Кьяра пацана всей душой обожает; стоит только домофону оповестить громким писком, что кто-то вошел с помощью ключа, девчонка тут же вскакивает с места и пулей мчит ко входной двери, едва сдерживаясь, чтобы не начать прыгать на месте.
Антон даже привык к ее немного шепелявому «Тося», а Арс в свою очередь почти научился не начинать прыскать в кулак от того, как Кьяра несется по квартире с этими криками, чтобы показать ему очередную нарисованную картинку.
— Тося, Тося, Тося-я-я! — слышится на всю квартиру, после чего к детским воплям прилагается глухой топот двух ножек по ламинату.
Арсений сдержанно улыбается, складывая детские вещи и укладывая их в шкаф, в то время как Антон смеется в голос и откладывает в сторону недоеденную баночку с детским пюре, которое научился втихаря от Арса пиздить и уминать за обе щеки, потому что вообще-то вкусно.
— Я никогда к этому не привыкну, — трет пацан переносицу, продолжая улыбаться, в то время как топот ног становится все четче и четче.
— Тося! — влетает в комнату со слегка помятым листом формата А4 девчонка, убирая от лица выбившиеся пряди, при этом измазав себе лицо кончиком красного фломастера.
— Принцесса, мне сколько раз говорить, чтобы по дому ты не бегала? — спокойно интересуется Арс, наблюдая за тем, как девочка, прижав к себе рисунок, бредет в сторону Антона, слегка поджав губы.

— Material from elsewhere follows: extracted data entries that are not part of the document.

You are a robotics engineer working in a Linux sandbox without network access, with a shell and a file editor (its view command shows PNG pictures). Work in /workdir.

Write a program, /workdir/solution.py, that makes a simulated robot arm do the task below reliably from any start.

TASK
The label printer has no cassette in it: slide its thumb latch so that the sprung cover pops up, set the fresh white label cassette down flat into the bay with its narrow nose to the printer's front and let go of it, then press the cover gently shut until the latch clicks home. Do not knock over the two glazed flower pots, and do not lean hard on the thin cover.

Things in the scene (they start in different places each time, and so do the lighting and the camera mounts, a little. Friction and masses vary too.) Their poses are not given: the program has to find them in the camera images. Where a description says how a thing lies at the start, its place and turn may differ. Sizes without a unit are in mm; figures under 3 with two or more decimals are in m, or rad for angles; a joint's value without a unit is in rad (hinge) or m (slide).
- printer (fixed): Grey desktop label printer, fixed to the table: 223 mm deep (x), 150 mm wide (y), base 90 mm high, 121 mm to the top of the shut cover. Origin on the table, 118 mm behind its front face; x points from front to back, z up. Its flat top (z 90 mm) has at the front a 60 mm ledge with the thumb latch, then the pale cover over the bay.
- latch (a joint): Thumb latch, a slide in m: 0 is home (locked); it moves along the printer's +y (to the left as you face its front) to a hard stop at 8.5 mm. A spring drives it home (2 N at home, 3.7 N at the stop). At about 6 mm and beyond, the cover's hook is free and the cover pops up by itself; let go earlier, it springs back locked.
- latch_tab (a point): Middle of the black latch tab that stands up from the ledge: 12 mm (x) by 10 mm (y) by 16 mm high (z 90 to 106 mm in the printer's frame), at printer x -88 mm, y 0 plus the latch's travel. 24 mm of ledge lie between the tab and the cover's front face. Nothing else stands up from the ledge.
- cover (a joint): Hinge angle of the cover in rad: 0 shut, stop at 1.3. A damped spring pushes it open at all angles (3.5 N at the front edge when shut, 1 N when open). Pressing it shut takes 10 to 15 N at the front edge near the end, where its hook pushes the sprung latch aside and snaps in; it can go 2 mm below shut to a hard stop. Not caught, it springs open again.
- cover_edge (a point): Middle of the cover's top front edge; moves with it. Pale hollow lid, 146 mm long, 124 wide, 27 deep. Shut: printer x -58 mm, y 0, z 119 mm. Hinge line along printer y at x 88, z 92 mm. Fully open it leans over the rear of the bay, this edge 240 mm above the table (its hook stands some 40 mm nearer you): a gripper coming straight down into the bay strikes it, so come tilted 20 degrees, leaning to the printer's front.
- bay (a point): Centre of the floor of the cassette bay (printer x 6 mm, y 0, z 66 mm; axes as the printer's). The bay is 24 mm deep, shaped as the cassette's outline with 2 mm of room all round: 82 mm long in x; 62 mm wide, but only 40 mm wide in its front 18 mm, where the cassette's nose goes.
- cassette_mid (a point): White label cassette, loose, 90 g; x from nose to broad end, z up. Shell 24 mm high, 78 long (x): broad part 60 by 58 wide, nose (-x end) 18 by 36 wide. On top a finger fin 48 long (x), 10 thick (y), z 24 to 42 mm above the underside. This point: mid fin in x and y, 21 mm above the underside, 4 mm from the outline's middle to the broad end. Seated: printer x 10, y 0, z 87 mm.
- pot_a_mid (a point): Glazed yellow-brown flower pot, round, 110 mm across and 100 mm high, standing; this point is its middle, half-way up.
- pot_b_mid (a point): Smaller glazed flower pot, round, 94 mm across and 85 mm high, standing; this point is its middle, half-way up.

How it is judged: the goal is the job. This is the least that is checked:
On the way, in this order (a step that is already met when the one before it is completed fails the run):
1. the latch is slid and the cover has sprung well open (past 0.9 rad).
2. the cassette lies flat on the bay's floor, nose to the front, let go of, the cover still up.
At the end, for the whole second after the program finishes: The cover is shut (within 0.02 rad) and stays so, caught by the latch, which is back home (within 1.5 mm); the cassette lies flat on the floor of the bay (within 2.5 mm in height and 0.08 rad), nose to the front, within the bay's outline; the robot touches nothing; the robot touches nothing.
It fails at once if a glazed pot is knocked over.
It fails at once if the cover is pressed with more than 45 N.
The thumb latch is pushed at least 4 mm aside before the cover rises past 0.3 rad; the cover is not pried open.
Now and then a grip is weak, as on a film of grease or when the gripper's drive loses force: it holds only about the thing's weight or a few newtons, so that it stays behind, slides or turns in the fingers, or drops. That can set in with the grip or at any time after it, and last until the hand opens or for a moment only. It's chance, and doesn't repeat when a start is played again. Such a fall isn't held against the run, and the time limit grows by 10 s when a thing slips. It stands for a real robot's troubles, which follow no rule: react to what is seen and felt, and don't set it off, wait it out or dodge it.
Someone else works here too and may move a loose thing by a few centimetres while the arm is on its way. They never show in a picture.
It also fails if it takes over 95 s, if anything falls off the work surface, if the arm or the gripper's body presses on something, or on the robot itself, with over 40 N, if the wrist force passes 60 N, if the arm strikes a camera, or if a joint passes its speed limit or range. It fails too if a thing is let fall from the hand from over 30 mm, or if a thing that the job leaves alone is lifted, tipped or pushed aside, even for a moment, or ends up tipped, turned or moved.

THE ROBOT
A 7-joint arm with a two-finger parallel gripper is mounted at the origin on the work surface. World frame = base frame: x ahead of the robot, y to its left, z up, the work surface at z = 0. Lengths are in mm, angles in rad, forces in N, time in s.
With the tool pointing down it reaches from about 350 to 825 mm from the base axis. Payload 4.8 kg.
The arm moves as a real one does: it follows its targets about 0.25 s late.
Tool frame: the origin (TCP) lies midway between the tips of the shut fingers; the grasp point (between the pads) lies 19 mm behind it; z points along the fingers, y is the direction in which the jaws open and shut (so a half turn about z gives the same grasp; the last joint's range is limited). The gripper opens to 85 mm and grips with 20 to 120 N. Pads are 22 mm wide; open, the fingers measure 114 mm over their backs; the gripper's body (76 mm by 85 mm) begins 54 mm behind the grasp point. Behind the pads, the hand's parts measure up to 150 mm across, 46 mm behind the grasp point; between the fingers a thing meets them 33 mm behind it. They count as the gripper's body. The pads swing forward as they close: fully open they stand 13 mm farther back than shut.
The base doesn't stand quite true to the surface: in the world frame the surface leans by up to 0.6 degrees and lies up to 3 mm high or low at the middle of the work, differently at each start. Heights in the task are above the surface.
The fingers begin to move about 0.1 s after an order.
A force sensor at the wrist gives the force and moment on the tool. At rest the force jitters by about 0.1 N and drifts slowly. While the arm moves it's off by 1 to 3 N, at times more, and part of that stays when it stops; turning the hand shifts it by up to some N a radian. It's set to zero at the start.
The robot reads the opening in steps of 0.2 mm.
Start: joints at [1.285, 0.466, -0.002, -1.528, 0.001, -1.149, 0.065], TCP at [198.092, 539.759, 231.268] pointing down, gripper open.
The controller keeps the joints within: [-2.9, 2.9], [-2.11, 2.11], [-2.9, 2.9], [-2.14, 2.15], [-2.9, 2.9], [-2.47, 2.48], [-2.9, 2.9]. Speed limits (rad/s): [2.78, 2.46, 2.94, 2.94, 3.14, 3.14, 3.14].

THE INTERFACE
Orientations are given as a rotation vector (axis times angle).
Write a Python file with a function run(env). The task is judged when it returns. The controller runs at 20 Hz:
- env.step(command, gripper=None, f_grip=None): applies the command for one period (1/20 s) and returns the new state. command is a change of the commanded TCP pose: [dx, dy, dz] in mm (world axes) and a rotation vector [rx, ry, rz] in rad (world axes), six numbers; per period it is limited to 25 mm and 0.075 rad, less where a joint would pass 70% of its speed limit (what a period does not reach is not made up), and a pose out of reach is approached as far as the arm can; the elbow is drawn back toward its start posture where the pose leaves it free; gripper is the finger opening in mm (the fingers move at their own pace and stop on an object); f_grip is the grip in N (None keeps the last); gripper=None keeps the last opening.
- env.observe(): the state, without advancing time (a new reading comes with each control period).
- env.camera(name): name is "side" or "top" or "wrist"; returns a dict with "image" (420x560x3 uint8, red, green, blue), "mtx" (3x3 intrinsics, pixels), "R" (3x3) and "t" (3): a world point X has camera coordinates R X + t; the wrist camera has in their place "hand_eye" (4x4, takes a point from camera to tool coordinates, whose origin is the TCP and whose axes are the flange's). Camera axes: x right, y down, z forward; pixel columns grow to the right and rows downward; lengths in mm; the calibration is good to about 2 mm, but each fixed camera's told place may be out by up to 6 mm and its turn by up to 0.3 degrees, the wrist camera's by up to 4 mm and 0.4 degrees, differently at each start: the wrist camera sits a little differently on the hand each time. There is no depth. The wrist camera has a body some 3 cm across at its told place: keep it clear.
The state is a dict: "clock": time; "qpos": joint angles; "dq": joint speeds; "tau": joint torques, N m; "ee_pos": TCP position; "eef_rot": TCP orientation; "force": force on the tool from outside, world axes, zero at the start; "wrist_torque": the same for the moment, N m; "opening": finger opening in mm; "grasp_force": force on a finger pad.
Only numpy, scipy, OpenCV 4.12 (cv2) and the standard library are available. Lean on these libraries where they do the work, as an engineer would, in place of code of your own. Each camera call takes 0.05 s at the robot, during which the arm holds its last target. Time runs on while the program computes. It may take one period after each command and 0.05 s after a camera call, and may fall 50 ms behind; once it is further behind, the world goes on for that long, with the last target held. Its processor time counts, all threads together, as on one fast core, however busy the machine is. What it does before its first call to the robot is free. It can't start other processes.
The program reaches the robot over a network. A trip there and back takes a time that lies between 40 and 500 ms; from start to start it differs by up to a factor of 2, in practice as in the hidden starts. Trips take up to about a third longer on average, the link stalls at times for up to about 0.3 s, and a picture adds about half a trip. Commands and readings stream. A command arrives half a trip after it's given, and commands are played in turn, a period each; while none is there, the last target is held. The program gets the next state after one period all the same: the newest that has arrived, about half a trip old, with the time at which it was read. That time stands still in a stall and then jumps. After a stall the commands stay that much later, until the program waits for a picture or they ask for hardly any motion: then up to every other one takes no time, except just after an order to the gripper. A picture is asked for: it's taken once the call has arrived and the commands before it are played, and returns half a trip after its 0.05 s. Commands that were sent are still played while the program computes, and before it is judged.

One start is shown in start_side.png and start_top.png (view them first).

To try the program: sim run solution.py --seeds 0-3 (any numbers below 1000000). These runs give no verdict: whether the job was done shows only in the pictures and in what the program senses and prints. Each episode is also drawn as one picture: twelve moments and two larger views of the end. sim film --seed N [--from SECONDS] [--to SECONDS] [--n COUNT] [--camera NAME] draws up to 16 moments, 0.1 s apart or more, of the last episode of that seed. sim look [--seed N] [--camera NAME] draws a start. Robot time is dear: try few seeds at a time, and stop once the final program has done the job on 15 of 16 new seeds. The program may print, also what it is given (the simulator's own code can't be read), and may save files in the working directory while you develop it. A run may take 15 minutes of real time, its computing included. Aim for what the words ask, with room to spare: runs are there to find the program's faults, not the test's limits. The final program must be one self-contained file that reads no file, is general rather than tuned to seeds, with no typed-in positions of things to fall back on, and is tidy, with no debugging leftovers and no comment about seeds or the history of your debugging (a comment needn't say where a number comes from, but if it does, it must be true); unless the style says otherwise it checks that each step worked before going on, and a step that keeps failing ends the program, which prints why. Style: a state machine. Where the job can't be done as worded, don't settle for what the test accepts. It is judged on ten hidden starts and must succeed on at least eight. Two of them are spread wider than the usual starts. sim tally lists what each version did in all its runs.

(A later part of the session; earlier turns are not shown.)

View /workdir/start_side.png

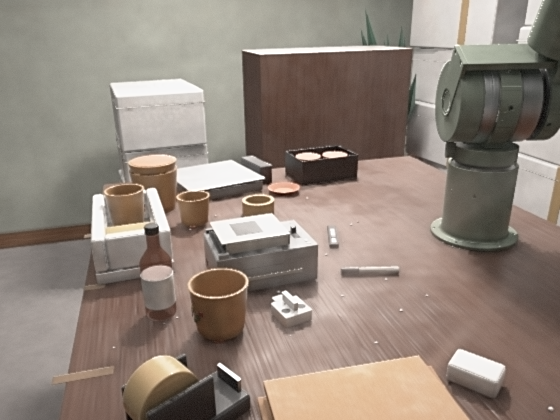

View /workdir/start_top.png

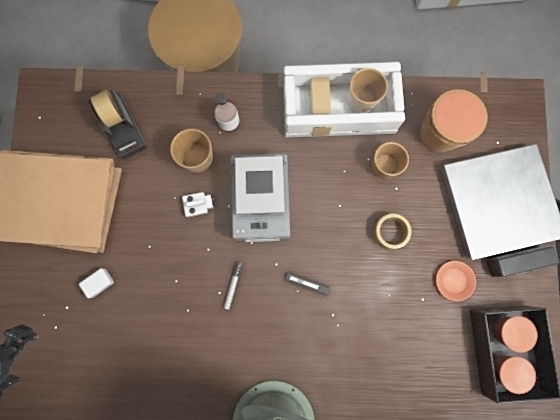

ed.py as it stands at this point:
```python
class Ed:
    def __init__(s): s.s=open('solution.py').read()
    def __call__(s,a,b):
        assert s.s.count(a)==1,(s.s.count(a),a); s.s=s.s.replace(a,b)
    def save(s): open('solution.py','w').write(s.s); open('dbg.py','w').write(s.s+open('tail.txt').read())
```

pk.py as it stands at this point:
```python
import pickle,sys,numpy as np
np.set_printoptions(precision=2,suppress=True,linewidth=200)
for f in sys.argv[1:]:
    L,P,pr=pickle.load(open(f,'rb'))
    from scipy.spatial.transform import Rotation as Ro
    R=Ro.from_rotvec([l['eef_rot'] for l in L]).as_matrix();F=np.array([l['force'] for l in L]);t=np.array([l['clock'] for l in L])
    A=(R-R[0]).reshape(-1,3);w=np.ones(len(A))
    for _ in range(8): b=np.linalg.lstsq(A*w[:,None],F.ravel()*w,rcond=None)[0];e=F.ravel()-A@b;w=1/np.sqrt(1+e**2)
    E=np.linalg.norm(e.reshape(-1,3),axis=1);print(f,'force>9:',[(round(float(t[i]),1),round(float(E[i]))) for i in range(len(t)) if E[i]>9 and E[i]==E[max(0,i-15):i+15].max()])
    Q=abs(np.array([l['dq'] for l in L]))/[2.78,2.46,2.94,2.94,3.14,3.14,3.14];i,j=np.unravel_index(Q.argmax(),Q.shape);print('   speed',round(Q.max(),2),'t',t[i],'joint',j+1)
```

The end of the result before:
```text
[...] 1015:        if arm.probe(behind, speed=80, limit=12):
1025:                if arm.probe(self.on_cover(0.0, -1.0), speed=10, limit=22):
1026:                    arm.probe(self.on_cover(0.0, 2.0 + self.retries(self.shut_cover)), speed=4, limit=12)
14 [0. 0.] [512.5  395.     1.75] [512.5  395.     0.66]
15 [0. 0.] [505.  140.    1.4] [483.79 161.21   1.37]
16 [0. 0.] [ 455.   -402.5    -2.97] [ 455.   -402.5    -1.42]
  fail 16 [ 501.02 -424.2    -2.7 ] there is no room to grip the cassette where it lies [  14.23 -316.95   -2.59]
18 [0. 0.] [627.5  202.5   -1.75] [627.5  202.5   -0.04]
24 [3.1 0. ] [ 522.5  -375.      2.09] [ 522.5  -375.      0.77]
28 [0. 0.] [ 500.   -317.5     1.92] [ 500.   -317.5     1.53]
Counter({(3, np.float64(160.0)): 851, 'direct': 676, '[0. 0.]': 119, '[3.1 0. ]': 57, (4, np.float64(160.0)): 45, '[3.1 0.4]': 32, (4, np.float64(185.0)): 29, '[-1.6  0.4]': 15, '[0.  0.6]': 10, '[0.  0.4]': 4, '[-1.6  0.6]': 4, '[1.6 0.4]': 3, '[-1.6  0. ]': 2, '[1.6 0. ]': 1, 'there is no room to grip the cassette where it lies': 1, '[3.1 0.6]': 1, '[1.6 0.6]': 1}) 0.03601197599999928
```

Малышка тут же останавливается, потеряв какую-то определенно важную мысль, и уставляется во все глаза на папу. Потому что да — он говорил ей не бегать по дому. Потому что да — говорил он это не один раз.
— Прости, папочка, — искренне извиняется она, и Арс внезапно замирает, оторвавшись от своих дел.
И его разрывает от гордости.
Они с Шастом оба намучились за эти полтора месяца именно в этом вопросе. Ребенку сложно попросить прощения, это в нем вырабатывать надо. Если этот момент в таком возрасте упустить — пиши пропало.
Арс даже руки пару раз в этом плане опускал, а вот пацан — ни в какую. Даже когда у Попова уже сил не оставалось на объяснения дочери, почему так нельзя, а так можно, Антон не сдавался и все равно продолжал попытки достучаться до детского сознания.
И вот они — плоды. Так что сейчас это кажется победой над невозможным: они с Шастом на самом деле занимались воспитанием девочки.
Они воспитывали ее. И делали это хорошо.
— Что ты мне принесла? — наклонившись вперед, интересуется Антон, одаряя девочку теплой улыбкой.
Кьяра подходит ближе и утыкается животиком в голени Шаста, укладывая на его худых ногах только что законченный рисунок. Она без надобности расправляет листок и поднимает на мгновение синеву своих глаз на пацана, после чего опускает взгляд снова вниз.
— Это ты, — указывает она пальчиком на высокого человечка в чем-то красном, — а это папа, — ведет она по листку дальше, — и я…
Шаст задыхается словами и просто чуть елозит на месте, стараясь сесть удобнее. Ему впервые не подобрать слов. Он впервые не может импровизировать.
— Тебе не нравится? — расстраивается девочка, снова поднимая взгляд, и Шасту от печали в этой синеве почти дурно становится.
— Нет, — качает он головой, стараясь вернуться в реальность, — нет-нет, что ты! Очень нравится! Очень!
Малышка улыбается легко и открыто, слепит своим светом всю округу и, похлопав ладошкой по рисунку, оставляет его на коленях у Антона, покидая гостиную и снова скрываясь в детской. Шастун сглатывает.
Ему нечем дышать. И Арсений молчит, стоя к нему спиной и сжимая в руках ее любимое розовое платье.
Ему тоже дышать нечем.
Таких моментов с каждым новым днем и каждой новой неделей становится все больше. Кажется, Кьяра видит в пацане нового члена семьи, и это не может не радовать.
Потому что спустя две недели после прихода Шаста она перестает плакать по ночам, а спустя семь недель — перестает вспоминать про слово «мама».